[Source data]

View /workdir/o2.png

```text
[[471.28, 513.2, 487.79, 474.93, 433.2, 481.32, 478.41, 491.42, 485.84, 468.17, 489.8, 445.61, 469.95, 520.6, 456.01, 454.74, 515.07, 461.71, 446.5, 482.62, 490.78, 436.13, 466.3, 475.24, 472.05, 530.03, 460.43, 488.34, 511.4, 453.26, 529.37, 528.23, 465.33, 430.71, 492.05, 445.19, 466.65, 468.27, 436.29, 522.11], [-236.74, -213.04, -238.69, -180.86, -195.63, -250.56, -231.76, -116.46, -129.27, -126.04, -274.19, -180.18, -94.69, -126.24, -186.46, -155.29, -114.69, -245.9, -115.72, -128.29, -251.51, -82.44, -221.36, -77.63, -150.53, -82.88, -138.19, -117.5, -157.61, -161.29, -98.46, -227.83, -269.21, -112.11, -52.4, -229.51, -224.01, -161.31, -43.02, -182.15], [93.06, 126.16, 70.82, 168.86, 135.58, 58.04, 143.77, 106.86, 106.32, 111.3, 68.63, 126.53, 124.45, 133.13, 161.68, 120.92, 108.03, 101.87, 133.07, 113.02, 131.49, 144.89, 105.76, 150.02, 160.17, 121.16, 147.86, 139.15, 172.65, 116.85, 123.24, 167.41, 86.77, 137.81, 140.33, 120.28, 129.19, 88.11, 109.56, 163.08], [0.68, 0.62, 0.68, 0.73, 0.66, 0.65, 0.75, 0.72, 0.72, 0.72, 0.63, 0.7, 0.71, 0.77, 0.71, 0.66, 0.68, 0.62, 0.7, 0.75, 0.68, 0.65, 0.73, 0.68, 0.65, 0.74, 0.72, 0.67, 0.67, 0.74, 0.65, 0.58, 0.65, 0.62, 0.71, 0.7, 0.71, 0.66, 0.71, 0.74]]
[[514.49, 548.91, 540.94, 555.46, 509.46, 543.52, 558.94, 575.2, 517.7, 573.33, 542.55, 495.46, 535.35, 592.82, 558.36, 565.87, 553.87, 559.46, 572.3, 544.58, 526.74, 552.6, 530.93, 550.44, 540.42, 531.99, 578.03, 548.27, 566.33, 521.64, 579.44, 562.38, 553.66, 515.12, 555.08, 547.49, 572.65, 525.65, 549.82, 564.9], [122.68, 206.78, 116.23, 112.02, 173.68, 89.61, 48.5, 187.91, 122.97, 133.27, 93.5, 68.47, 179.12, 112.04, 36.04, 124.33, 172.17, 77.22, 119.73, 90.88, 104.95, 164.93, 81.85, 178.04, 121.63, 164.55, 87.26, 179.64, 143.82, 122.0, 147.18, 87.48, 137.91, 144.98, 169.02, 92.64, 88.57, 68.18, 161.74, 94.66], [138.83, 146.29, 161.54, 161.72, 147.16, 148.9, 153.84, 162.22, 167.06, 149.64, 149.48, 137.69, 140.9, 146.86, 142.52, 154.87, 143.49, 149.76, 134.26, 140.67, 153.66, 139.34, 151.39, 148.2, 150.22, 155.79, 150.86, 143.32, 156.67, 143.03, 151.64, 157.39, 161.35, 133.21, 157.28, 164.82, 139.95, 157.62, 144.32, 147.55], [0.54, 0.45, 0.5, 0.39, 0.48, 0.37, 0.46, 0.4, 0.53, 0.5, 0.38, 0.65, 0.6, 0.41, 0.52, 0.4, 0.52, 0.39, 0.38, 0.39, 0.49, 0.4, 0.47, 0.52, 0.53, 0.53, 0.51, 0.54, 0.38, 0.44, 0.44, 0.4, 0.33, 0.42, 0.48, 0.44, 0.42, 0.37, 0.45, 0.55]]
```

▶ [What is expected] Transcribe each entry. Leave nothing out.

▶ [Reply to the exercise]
View /workdir/o2.png

```text
[[471.28, 513.2, 487.79, 474.93, 433.2, 481.32, 478.41, 491.42, 485.84, 468.17, 489.8, 445.61, 469.95, 520.6, 456.01, 454.74, 515.07, 461.71, 446.5, 482.62, 490.78, 436.13, 466.3, 475.24, 472.05, 530.03, 460.43, 488.34, 511.4, 453.26, 529.37, 528.23, 465.33, 430.71, 492.05, 445.19, 466.65, 468.27, 436.29, 522.11], [-236.74, -213.04, -238.69, -180.86, -195.63, -250.56, -231.76, -116.46, -129.27, -126.04, -274.19, -180.18, -94.69, -126.24, -186.46, -155.29, -114.69, -245.9, -115.72, -128.29, -251.51, -82.44, -221.36, -77.63, -150.53, -82.88, -138.19, -117.5, -157.61, -161.29, -98.46, -227.83, -269.21, -112.11, -52.4, -229.51, -224.01, -161.31, -43.02, -182.15], [93.06, 126.16, 70.82, 168.86, 135.58, 58.04, 143.77, 106.86, 106.32, 111.3, 68.63, 126.53, 124.45, 133.13, 161.68, 120.92, 108.03, 101.87, 133.07, 113.02, 131.49, 144.89, 105.76, 150.02, 160.17, 121.16, 147.86, 139.15, 172.65, 116.85, 123.24, 167.41, 86.77, 137.81, 140.33, 120.28, 129.19, 88.11, 109.56, 163.08], [0.68, 0.62, 0.68, 0.73, 0.66, 0.65, 0.75, 0.72, 0.72, 0.72, 0.63, 0.7, 0.71, 0.77, 0.71, 0.66, 0.68, 0.62, 0.7, 0.75, 0.68, 0.65, 0.73, 0.68, 0.65, 0.74, 0.72, 0.67, 0.67, 0.74, 0.65, 0.58, 0.65, 0.62, 0.71, 0.7, 0.71, 0.66, 0.71, 0.74]]
[[514.49, 548.91, 540.94, 555.46, 509.46, 543.52, 558.94, 575.2, 517.7, 573.33, 542.55, 495.46, 535.35, 592.82, 558.36, 565.87, 553.87, 559.46, 572.3, 544.58, 526.74, 552.6, 530.93, 550.44, 540.42, 531.99, 578.03, 548.27, 566.33, 521.64, 579.44, 562.38, 553.66, 515.12, 555.08, 547.49, 572.65, 525.65, 549.82, 564.9], [122.68, 206.78, 116.23, 112.02, 173.68, 89.61, 48.5, 187.91, 122.97, 133.27, 93.5, 68.47, 179.12, 112.04, 36.04, 124.33, 172.17, 77.22, 119.73, 90.88, 104.95, 164.93, 81.85, 178.04, 121.63, 164.55, 87.26, 179.64, 143.82, 122.0, 147.18, 87.48, 137.91, 144.98, 169.02, 92.64, 88.57, 68.18, 161.74, 94.66], [138.83, 146.29, 161.54, 161.72, 147.16, 148.9, 153.84, 162.22, 167.06, 149.64, 149.48, 137.69, 140.9, 146.86, 142.52, 154.87, 143.49, 149.76, 134.26, 140.67, 153.66, 139.34, 151.39, 148.2, 150.22, 155.79, 150.86, 143.32, 156.67, 143.03, 151.64, 157.39, 161.35, 133.21, 157.28, 164.82, 139.95, 157.62, 144.32, 147.55], [0.54, 0.45, 0.5, 0.39, 0.48, 0.37, 0.46, 0.4, 0.53, 0.5, 0.38, 0.65, 0.6, 0.41, 0.52, 0.4, 0.52, 0.39, 0.38, 0.39, 0.49, 0.4, 0.47, 0.52, 0.53, 0.53, 0.51, 0.54, 0.38, 0.44, 0.44, 0.4, 0.33, 0.42, 0.48, 0.44, 0.42, 0.37, 0.45, 0.55]]
```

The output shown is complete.